SeaDataNet

SeaDataNet est un système standardisé d’archivage des données qui permet de compiler de nombreuses data collectées depuis les campagnes océanographiques ou les systèmes d’observation automatisés. Cette infrastructure, qui repose sur un réseau international, contribue ainsi au développement de la recherche d’excellence en Europe.

Mené de 2006 à 2015, les projets européens SeaDataNet ont impliqué des instituts de recherche et centres de données marines de 34 pays, du nord-est Atlantique et mers adjacentes, de l'Arctique à la Méditerranée et la mer Noire.

Contexte

La demande sociétale en matière de surveillance, prévision et impact de l’évolution climatique, ainsi qu’un certain nombre de d’activités comme la pêche, la pose des câbles de télécommunication et la prospection offshore, rendent vital l’accès à des données marines de qualité, en particulier de longues séries temporelles.

Les données des mers européennes sont produites par un système d’observation très fragmenté et hétérogène: campagnes de recherche sur les navires, sous-marins, avions et diverses autres plateformes autonomes, fixes ou dérivants ainsi que des satellites. Plusieurs centaines de paramètres physiques, géophysiques, géologiques, biologiques et chimiques sont ainsi couramment mesurés.

Fonctionnement

Les projets européens FP6-SeaDataNet et FP7-SeaDataNet II, coordonnés par l’Ifremer, ont mis en place une infrastructure pan-européenne d’archivage et de gestion des données pour normaliser, pérenniser et faciliter l’accès intégré aux données océanographiques mesurées par les pays bordant les mers européennes via un portail unique. A cette fin, il a mis en réseau les structures existantes et notamment les Centres Nationaux de Données Océanographiques de 34 pays limitrophes.

Pendant la première phase du projet, SeaDataNet rassemblait ainsi 49 partenaires, coordonnés par l'Ifremer :

  • 40 plateformes transnationales de données marines, centres nationaux de données océanographiques et centres de données satellitaires,
  • 4 centres de modélisation scientifiques,
  • 3 organisations internationales,
  • deux organismes associés pour permettre l’élaboration de produits de données et assurer la conformité des normes et des procédures utilisées.

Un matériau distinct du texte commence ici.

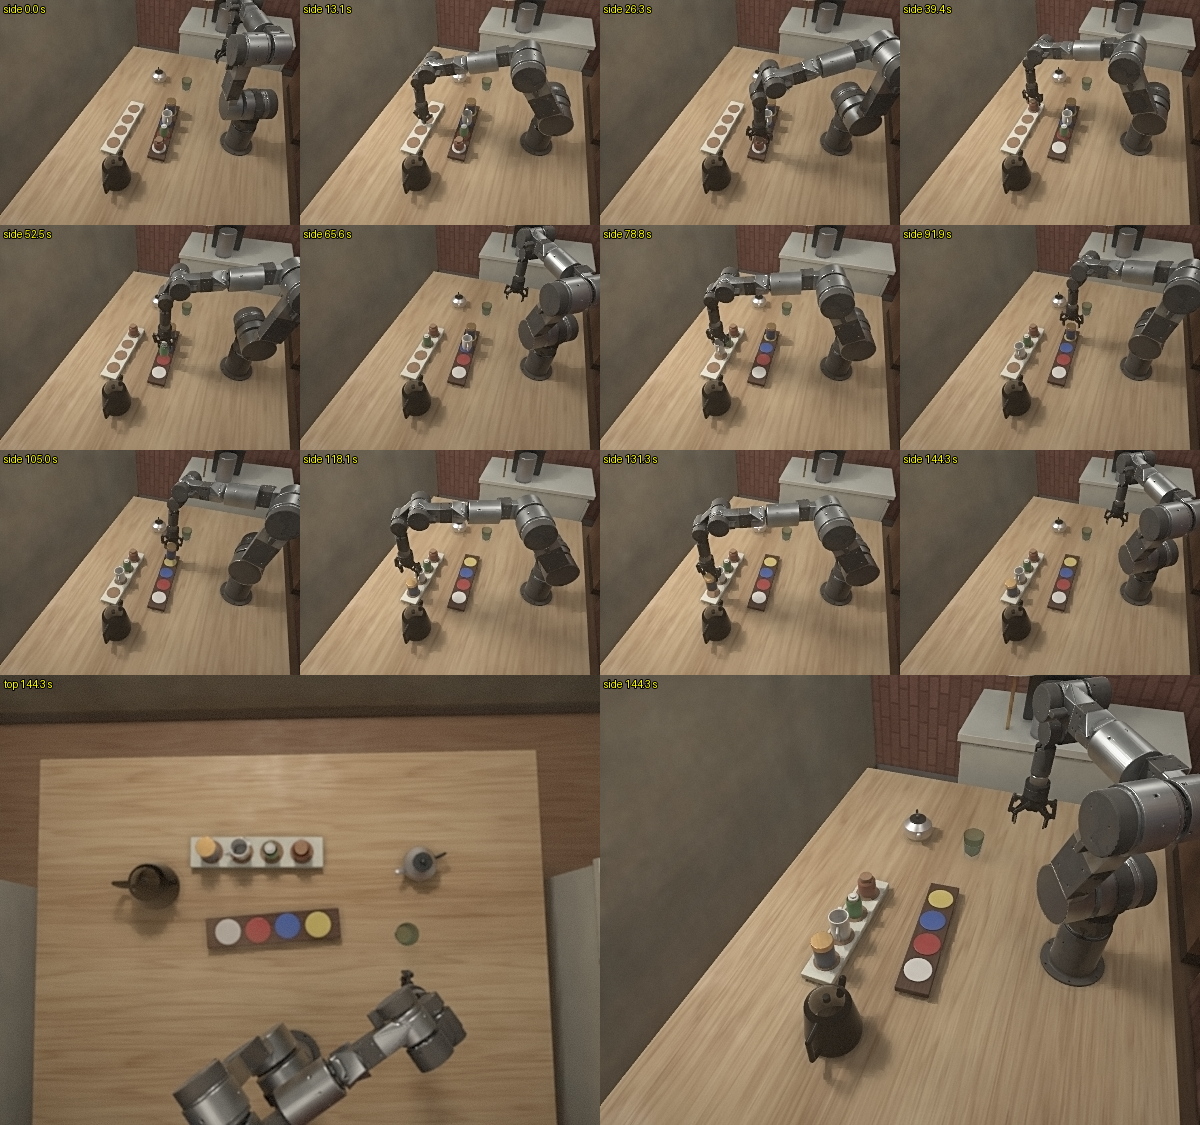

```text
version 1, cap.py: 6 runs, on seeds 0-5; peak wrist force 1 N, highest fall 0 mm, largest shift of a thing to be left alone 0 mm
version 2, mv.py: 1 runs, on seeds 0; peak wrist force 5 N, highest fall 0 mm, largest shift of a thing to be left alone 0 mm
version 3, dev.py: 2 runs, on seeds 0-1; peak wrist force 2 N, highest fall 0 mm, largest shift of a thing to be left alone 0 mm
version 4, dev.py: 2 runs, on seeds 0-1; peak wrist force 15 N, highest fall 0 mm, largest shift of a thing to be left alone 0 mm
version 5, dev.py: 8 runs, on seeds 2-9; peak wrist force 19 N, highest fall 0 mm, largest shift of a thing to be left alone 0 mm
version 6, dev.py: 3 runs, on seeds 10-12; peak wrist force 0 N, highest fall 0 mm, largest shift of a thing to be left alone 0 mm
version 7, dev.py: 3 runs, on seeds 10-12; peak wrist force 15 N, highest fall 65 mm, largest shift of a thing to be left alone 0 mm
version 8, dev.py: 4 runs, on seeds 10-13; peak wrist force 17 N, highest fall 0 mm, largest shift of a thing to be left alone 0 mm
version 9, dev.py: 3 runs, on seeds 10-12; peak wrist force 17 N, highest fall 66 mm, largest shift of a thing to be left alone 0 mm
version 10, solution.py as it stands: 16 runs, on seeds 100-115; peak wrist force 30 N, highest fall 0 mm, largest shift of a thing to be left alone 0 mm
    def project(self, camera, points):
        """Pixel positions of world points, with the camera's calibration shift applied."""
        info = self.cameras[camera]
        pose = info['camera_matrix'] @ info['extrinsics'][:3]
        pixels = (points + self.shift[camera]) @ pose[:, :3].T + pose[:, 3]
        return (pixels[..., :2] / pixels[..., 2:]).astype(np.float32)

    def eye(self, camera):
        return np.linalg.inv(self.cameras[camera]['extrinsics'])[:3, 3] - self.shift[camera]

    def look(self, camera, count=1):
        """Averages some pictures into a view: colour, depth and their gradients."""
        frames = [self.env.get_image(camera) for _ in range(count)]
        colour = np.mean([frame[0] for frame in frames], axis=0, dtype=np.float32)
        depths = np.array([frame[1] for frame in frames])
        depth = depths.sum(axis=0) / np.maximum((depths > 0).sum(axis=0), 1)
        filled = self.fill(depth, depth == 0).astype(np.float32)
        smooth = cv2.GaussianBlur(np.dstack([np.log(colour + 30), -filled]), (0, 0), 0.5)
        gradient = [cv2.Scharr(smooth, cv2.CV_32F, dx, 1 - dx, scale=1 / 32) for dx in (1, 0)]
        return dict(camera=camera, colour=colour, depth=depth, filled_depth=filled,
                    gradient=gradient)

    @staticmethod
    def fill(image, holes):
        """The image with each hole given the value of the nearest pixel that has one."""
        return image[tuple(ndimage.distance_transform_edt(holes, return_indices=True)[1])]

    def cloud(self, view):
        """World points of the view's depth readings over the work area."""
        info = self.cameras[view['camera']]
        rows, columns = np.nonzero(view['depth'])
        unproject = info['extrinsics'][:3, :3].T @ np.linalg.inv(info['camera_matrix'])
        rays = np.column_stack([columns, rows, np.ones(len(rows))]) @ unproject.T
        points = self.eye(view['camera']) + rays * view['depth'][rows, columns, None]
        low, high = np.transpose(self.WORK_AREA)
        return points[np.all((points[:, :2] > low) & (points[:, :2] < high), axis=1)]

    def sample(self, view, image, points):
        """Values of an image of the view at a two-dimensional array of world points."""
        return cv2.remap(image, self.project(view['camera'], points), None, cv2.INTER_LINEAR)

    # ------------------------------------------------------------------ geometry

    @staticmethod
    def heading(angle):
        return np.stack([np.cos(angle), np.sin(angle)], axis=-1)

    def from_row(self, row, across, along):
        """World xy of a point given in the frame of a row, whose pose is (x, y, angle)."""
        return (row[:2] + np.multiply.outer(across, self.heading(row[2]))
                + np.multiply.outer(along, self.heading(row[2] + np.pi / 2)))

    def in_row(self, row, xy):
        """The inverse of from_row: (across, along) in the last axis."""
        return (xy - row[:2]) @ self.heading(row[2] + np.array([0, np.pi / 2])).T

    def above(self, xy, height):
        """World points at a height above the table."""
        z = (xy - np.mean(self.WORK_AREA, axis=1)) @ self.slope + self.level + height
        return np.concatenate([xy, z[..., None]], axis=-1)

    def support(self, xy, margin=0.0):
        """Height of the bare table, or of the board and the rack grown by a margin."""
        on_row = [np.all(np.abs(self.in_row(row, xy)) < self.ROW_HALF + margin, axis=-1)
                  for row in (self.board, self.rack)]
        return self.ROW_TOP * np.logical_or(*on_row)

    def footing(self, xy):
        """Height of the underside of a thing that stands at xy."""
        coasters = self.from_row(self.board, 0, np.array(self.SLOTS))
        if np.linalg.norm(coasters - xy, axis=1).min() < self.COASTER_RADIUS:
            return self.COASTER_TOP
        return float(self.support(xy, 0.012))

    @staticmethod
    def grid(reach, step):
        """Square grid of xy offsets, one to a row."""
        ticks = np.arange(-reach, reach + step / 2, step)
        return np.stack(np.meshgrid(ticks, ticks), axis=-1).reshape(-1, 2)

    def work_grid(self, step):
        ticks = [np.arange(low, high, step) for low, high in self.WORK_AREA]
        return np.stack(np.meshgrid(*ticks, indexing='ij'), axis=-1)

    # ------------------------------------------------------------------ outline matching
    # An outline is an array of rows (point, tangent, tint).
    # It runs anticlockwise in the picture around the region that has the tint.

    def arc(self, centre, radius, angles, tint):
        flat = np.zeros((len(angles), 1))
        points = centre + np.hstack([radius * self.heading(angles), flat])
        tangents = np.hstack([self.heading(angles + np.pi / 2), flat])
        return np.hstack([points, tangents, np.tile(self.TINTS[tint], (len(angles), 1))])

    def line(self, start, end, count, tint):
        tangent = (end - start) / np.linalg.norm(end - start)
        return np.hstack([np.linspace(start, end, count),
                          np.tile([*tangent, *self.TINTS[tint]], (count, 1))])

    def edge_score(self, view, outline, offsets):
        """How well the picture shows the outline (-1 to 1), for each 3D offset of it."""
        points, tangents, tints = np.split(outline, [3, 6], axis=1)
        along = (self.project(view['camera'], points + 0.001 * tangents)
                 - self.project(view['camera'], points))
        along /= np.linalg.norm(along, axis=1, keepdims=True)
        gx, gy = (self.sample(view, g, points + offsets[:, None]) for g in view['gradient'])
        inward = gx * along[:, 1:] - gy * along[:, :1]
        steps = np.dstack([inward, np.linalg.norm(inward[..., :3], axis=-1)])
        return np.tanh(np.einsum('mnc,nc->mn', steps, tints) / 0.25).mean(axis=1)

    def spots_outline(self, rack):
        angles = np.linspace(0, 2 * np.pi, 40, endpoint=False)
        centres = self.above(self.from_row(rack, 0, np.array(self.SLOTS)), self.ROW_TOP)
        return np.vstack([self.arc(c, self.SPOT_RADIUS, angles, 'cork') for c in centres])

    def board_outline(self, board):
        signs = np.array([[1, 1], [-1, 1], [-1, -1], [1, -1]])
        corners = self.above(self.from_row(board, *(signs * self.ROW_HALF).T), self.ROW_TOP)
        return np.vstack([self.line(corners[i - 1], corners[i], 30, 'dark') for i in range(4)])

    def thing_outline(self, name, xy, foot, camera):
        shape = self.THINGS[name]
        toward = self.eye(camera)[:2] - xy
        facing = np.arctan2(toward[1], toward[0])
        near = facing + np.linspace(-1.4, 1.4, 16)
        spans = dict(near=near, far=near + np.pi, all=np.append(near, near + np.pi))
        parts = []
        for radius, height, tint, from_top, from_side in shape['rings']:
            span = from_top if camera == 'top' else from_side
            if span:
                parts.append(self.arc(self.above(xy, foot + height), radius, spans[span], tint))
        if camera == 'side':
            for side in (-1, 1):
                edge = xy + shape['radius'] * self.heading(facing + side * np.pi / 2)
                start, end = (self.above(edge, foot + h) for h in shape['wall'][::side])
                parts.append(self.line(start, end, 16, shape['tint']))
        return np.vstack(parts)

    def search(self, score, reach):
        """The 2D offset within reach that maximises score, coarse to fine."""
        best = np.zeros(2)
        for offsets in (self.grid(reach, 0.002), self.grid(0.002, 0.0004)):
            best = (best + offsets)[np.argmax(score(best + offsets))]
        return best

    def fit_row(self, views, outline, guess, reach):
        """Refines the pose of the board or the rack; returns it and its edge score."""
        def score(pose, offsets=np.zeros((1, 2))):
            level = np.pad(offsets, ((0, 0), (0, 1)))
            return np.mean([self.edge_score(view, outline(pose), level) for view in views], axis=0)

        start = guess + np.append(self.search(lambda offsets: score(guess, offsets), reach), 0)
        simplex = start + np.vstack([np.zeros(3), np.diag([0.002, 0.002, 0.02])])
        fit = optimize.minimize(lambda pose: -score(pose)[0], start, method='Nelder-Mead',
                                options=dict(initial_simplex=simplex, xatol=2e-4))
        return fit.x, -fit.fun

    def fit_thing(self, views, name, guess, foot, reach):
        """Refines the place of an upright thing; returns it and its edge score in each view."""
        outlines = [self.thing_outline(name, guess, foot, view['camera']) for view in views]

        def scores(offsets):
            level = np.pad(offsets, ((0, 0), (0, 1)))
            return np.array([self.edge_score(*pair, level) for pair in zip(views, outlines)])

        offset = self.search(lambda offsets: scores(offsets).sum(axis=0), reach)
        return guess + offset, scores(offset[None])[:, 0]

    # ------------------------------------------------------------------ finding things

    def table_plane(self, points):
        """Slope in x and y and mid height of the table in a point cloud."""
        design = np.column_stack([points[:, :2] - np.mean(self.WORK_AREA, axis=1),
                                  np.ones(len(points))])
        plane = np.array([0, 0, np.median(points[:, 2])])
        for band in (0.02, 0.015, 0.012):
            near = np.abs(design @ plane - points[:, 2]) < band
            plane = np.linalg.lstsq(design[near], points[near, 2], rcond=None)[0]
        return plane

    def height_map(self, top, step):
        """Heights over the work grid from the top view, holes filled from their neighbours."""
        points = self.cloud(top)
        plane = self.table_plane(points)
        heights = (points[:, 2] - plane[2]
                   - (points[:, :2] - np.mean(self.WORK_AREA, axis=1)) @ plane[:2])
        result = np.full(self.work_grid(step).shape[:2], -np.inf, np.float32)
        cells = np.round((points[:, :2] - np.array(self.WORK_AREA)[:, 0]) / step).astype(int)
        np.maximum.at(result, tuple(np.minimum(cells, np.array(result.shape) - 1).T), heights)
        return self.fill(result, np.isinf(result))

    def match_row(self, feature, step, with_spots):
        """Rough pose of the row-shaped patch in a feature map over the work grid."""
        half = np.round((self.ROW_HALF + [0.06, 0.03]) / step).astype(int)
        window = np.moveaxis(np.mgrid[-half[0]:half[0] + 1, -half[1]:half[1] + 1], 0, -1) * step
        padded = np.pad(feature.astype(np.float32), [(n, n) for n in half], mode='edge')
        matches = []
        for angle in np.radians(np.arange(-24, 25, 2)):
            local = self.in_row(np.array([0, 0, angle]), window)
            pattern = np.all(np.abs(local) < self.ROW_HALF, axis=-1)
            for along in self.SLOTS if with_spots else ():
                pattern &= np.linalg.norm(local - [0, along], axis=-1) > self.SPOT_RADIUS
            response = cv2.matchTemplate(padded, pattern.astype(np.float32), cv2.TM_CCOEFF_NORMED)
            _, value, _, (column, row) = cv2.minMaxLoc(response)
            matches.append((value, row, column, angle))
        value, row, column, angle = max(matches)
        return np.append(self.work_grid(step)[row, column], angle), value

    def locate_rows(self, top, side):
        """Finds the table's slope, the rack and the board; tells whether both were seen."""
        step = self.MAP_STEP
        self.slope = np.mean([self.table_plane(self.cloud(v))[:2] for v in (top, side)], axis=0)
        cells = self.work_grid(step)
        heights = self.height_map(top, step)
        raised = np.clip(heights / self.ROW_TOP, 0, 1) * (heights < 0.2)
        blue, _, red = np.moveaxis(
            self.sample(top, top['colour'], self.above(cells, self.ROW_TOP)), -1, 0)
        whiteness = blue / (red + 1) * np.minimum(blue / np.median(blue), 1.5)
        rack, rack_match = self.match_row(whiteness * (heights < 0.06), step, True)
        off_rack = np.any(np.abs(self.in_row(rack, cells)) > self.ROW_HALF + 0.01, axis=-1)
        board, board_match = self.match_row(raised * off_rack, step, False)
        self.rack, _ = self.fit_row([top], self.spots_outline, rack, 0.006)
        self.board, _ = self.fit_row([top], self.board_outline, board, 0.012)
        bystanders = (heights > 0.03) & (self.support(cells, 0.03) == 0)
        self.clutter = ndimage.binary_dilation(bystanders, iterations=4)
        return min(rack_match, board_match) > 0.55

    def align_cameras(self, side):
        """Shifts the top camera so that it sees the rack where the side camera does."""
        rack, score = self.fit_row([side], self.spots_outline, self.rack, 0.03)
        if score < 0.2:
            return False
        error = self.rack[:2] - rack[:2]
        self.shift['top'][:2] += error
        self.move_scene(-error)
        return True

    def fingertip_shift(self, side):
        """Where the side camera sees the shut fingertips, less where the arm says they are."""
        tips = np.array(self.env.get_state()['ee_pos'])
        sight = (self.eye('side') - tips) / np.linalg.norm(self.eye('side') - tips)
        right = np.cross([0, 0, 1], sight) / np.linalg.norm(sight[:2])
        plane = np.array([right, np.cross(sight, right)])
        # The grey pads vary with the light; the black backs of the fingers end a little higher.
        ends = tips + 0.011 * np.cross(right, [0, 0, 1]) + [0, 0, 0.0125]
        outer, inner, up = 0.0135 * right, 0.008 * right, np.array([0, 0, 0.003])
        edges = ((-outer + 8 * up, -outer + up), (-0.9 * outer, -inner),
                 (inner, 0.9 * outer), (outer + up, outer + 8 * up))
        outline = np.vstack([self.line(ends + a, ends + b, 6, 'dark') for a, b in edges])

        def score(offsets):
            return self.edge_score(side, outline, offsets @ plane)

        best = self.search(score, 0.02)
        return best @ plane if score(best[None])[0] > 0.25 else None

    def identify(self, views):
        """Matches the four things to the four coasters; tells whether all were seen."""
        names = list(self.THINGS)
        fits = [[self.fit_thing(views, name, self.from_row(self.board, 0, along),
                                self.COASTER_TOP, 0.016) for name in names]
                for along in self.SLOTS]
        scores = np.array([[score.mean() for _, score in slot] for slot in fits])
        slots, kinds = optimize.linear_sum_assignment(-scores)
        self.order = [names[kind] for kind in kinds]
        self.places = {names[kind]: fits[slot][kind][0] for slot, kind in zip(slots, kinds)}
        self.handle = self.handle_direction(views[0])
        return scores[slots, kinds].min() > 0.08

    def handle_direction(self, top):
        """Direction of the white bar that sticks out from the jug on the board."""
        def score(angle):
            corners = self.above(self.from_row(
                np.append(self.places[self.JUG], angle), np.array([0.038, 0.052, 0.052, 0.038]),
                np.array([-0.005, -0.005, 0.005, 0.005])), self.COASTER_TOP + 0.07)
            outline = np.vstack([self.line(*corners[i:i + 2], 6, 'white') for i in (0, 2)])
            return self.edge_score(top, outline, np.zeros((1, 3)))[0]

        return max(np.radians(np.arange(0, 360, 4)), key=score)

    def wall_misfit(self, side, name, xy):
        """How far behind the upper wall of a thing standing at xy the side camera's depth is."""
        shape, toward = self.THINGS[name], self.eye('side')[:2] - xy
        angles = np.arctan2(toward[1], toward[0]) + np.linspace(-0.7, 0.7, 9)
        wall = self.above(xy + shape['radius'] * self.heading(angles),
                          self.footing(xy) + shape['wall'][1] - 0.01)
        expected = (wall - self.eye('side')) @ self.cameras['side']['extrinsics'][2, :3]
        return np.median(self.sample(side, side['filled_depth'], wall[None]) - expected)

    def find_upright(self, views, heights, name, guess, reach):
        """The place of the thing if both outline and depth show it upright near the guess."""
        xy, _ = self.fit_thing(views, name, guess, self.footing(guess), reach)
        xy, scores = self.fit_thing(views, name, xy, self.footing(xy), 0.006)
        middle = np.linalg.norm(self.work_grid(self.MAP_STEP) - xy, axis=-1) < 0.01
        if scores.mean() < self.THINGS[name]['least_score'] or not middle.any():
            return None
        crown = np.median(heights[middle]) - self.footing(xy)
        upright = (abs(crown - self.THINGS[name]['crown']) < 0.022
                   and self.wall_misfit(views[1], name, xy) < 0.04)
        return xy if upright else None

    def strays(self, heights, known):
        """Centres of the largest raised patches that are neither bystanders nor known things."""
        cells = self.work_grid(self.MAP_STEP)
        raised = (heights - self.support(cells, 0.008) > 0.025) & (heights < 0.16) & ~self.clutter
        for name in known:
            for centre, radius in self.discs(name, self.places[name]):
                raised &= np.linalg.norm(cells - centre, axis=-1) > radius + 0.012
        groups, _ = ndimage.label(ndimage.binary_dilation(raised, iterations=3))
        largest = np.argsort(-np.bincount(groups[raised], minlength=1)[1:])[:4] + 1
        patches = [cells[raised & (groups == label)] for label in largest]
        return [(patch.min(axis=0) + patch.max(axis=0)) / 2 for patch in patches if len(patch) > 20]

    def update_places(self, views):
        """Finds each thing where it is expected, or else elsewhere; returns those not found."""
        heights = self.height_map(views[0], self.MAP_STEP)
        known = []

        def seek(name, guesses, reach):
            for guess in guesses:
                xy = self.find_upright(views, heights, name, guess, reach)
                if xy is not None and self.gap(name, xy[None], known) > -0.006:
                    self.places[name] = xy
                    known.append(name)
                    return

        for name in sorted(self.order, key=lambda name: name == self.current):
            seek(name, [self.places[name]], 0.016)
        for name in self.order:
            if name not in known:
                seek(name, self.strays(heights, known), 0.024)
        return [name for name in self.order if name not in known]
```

Le nombre de centres de données connectés et de données disponibles a ensuite doublé pendant la 2ème phase du projet, en passant à 102 centres connectés au système SeaDataNet.

Au total, près de 1,8 million de stations, séries temporelles ou trajectoires, collectées par plus de 500 laboratoires de recherche des pays limitrophes des mers européennes, sont décrites dans l’infrastructure, dont 87% accessibles sans restriction d’accès. Toutes les données sont traitées et décrites en utilisant des procédures, des logiciels et des vocabulaires communs créés par le projet afin de faciliter l’interopérabilité des différentes sources données. Elles sont diffusées à des formats standardisés définis par le projet.

Evolutions

L’infrastructure doit s’adapter de façon permanente aux nouvelles technologies pour rester compétitive. Par ailleurs, les méthodes de collecte de données changent également et produisent des volumes des données de plus en plus importants ainsi que de nouveaux types de données. Cela nécessite une adaptation permanente des systèmes. C’est pourquoi une troisième phase du projet est en route pour faire face à ces nouveaux défis. En mars 2016, le consortium SeaDataNet, associé au consortium technique EUDAT qui offre des services de calculs intensifs et des espaces de stockage de type cloud, a répondu à l’appel d’offre européen concernant les « Infrastructures de recherche avancées ».